Perhaps the most remarkable statistic within those figures is that 10 of his Group One winners were produced by daughters of former associate O’Reilly, while another three have the same champion broodmare sire on the next line of their distaff pedigree. And as an indicator for the future, mares by Savabeel have already produced nine individual Group One winners.
Sir Tristram set a benchmark of 45 Group One winners before Zabeel topped that by one, while the latter’s record 166 stakes winners is almost certain to be bettered by Savabeel. His raft of sires’ premierships comprises 10 New Zealand titles, the same number of Dewar titles for combined New Zealand and Australian earnings and nine Centaine awards for global earnings.
Even with Savabeel’s stud career now over, his influence and that of his predecessors will continue for generations, such is their deep presence in what amounts to international bloodlines accrued since Sir Tristram took up duties at Cambridge Stud in 1976.
The big question for the breeding industry now is whether a fourth-generation member of the dynasty founded half a century ago by the Irish-bred stallion can step up to a similar level.
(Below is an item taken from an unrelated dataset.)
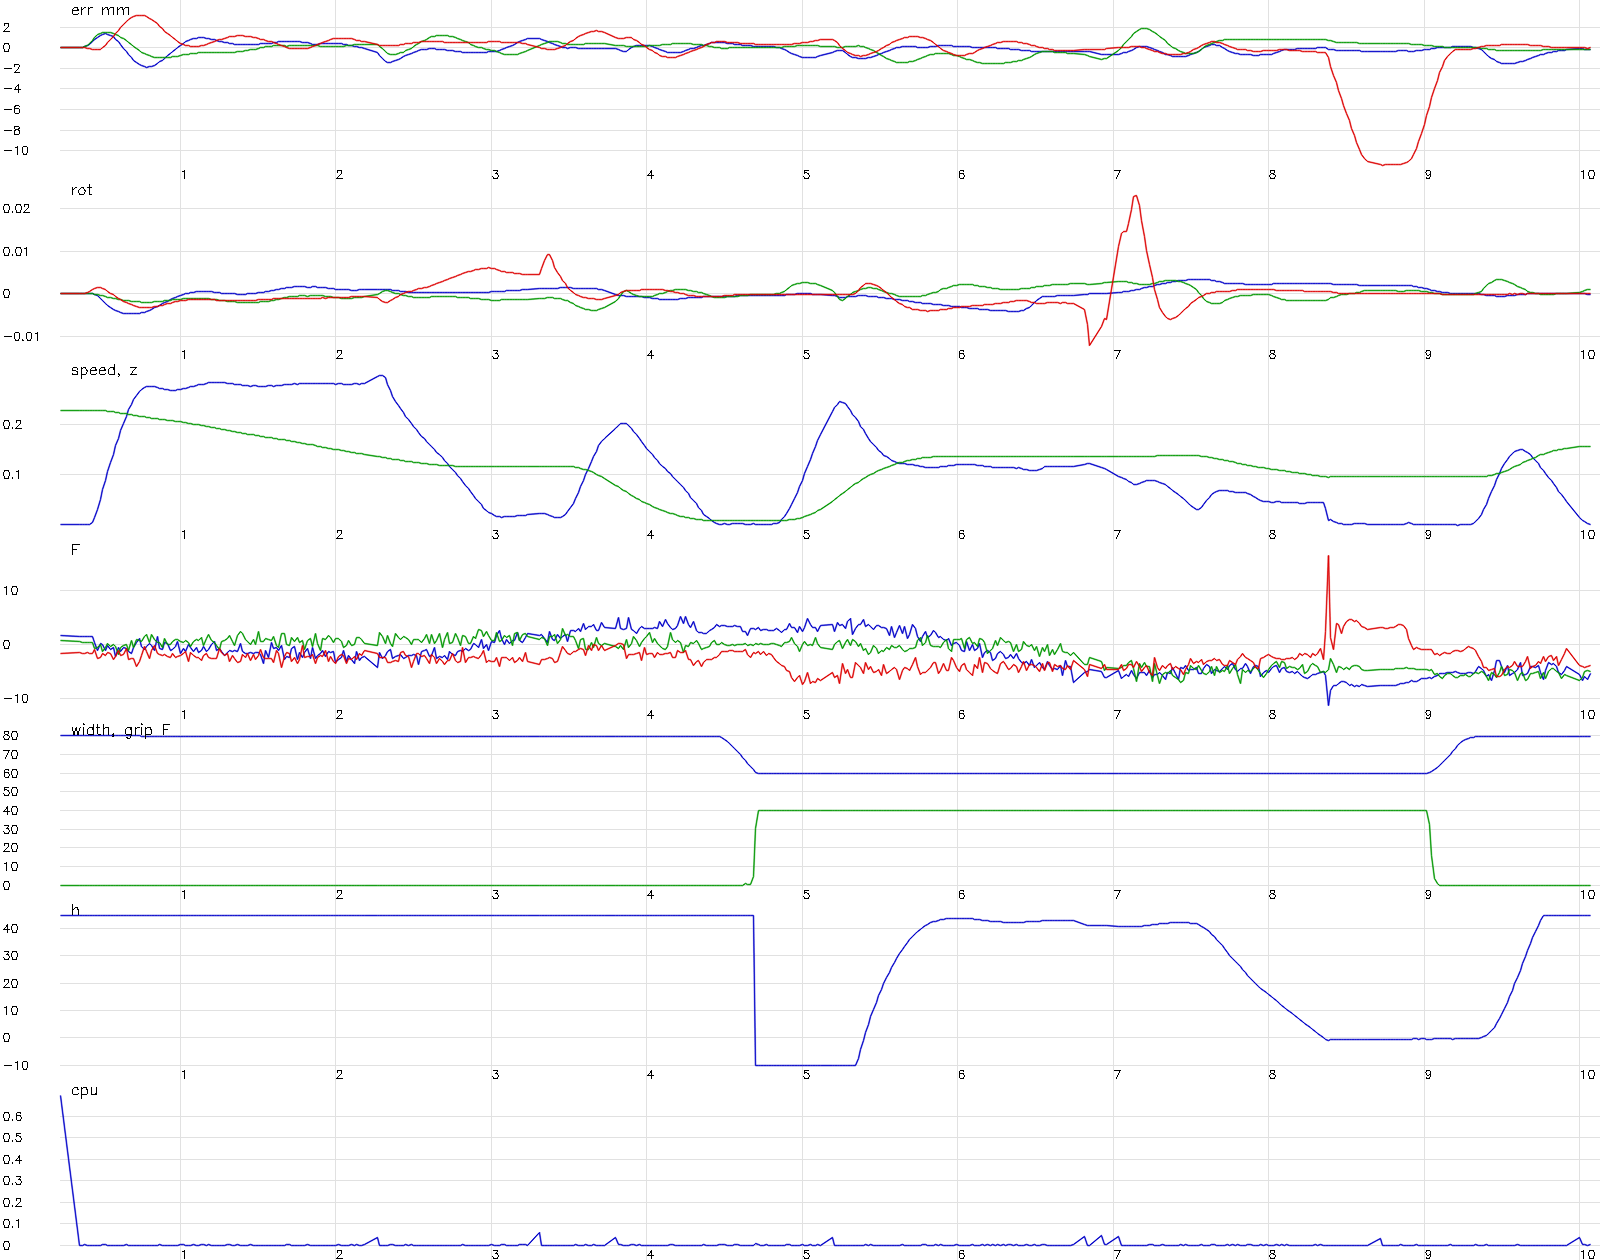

Australian-based Cool Aza Beel, one of Savabeel’s two Group One-winning two-year-olds, is already the sire of the Gr.1 JJ Atkins Stakes winner Cool Archie from his first crop, while his New Zealand 2000 Guineas-winning son Embellish has left six black-type winners from his first three crops.
Waikato Stud home-bred Noverre, also the winner of the New Zealand 2000 Guineas and physically very much in the mould of his sire, was chosen in 2022 to stand alongside Savabeel and earlier this month was credited with his first winner, the Waterhouse-Bott-trained two-year-old debutant Hailstones.
Elsewhere between this country and Australia, the likes of Savabeel’s Group One-winning sons The Chosen One, Savaglee and Mo’unga are also at stud, so there is at least a number of cards in the pack to enable continuation of New Zealand thoroughbred breeding’s most potent dynasty. However, as Mark Chittick points out, for a son of Savabeel to get anywhere near emulating his predecessors’ achievements is a tall order.
“I’d love to think that a horse like Noverre would be able to step up, but what you have to realise is just how hard it is to become a champion sire.
“That’s what will always define Savabeel and the special horse he’s been for so long. That he was able to match or even surpass what Sir Tristram and Zabeel achieved is what defines him in our eyes – a horse of a lifetime.”